Massachusetts Bill Weld

Bill Weld Sues to End Winner-Take-All in Massachusetts Presidential Elections

Former Republican Massachusetts Governor and Libertarian Party vice presidential candidate Bill Weld filed a suit Wednesday in Boston federal court challenging the constitutionality of Massachusetts’ winner-take-all election system. He says the system disenfranchises third and minority party voters.

Under winner-take-all rules, which exist in 48 U.S. states, the presidential candidate that obtains the most votes in a state then receives all of the state’s electoral votes. In Maine and Alaska, electoral votes are attributed to the winners of each congressional district, allowing supporters of candidates who lost the state to get a degree of proportional representation in the Electoral College.

“The winner-take-all system under the Electoral College is at the heart of the unhealthy duopoly that plagues our national politics. It causes candidates and campaigns to ignore all but the ‘battleground’ states. It discards millions of votes for president every four years. Getting rid of the winner-take-all system will help Americans enjoy a broader range of choices for president than the narrow ‘either/or’ choice with which they’ve suffered for too long,” said Weld according to The Dallas Observer.

Weld’s Massachusetts lawsuit claims, “The predominant method in America for counting votes in presidential elections violates the United States Constitution; it also distorts presidential campaigns, facilitates targeted outside interference in our elections, and ensures that a substantial number of citizen voters are disenfranchised when their votes are tallied in early November, only to be discarded when it really counts in mid-December.”
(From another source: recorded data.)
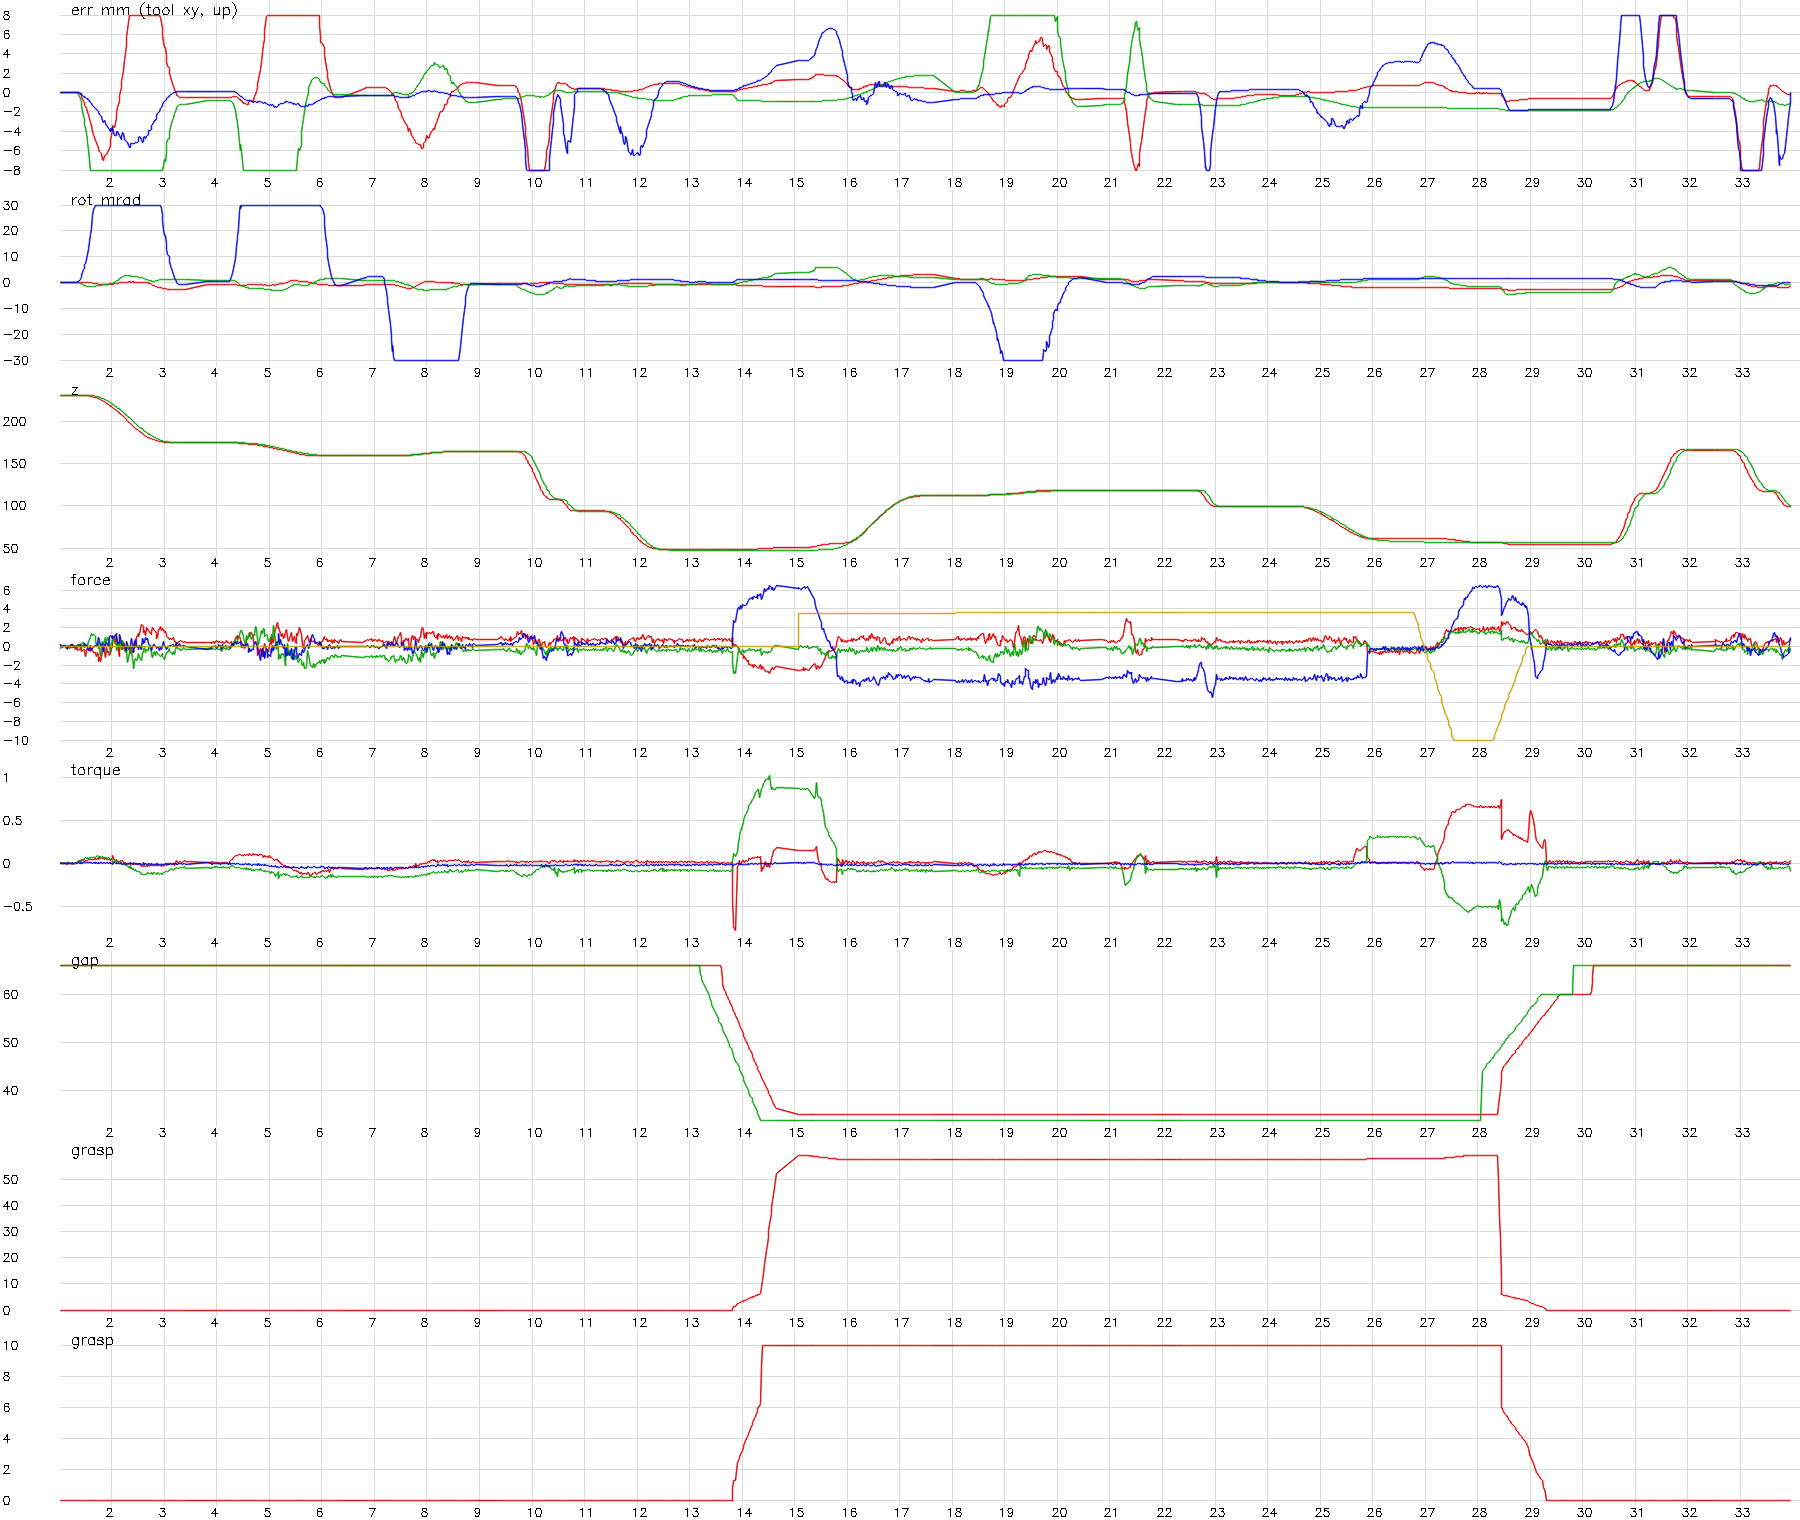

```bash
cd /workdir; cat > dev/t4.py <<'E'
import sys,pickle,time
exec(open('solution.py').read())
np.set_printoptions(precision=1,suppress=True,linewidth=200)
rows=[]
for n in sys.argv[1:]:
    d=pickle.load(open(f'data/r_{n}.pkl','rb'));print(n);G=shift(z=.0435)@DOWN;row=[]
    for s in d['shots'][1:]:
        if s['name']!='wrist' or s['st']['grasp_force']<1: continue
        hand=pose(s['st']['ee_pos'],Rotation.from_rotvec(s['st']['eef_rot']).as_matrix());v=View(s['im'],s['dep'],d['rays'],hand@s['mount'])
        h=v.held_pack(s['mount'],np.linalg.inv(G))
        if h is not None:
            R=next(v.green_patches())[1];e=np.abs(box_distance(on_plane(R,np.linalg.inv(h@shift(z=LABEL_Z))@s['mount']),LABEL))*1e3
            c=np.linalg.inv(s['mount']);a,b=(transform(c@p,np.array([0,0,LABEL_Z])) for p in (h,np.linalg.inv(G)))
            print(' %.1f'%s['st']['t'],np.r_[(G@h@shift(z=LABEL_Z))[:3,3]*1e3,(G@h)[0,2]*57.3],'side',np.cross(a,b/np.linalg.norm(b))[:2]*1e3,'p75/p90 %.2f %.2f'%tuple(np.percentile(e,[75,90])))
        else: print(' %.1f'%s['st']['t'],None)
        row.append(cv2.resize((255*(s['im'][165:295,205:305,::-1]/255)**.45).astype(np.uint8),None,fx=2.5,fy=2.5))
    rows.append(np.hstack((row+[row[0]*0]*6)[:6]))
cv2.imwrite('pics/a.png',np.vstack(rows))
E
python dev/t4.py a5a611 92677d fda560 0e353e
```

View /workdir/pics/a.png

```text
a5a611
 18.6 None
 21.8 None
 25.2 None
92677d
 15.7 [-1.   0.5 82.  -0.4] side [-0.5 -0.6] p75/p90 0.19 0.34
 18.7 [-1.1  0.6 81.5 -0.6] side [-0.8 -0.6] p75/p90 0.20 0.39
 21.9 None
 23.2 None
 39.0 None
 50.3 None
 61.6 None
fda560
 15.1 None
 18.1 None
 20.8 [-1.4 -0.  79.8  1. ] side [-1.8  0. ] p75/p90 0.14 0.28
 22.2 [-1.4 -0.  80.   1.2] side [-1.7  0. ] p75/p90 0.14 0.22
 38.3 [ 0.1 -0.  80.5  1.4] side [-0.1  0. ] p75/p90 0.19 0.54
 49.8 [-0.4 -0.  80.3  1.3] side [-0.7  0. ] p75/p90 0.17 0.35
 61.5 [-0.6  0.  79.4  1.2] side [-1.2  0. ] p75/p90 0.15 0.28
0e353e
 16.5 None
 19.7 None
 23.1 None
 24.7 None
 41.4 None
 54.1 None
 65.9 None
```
According to The Republican, Weld’s suit comes as a part of a nationwide movement to end winner-take-all, with suits also filed in California, Texas, and South Carolina. The California version of the lawsuit includes Republican actor Paul Rodriguez as a plaintiff. The Texas suit names the League of United Latin American Citizens as a plaintiff, who argue that Texas electoral votes have not gone to a candidate supported widely by Latino and African American voters, who make up around 40 percent of the state’s population, since 1976.

The Boston Herald notes that in Massachusetts 9.6 million citizens have cast votes for non-Democratic candidates in the past 8 presidential elections, but all of the state’s electoral votes have gone to Democrats.

The plaintiffs of the lawsuits in four states have indicated that they do not intend to overturn the entire Electoral College system, just individual states’ winner-take-all methods of allocating electoral votes.

Weld’s suit claims that winner-take-all causes general election presidential candidates to avoid campaign stops in highly-partisan states such as Massachusetts. “As a result [of winner-take-all], candidates from major political parties rarely hold campaign events in Massachusetts once they are selected by their parties in the primary,” it reads. “This results in a reduced opportunity for all Massachusetts voters to interface with and petition the candidates for major political parties in person, and ‘to express their ideas, hopes, and concerns to their government and their elected representatives’ as is also protected by the Petition Clause of the First Amendment.”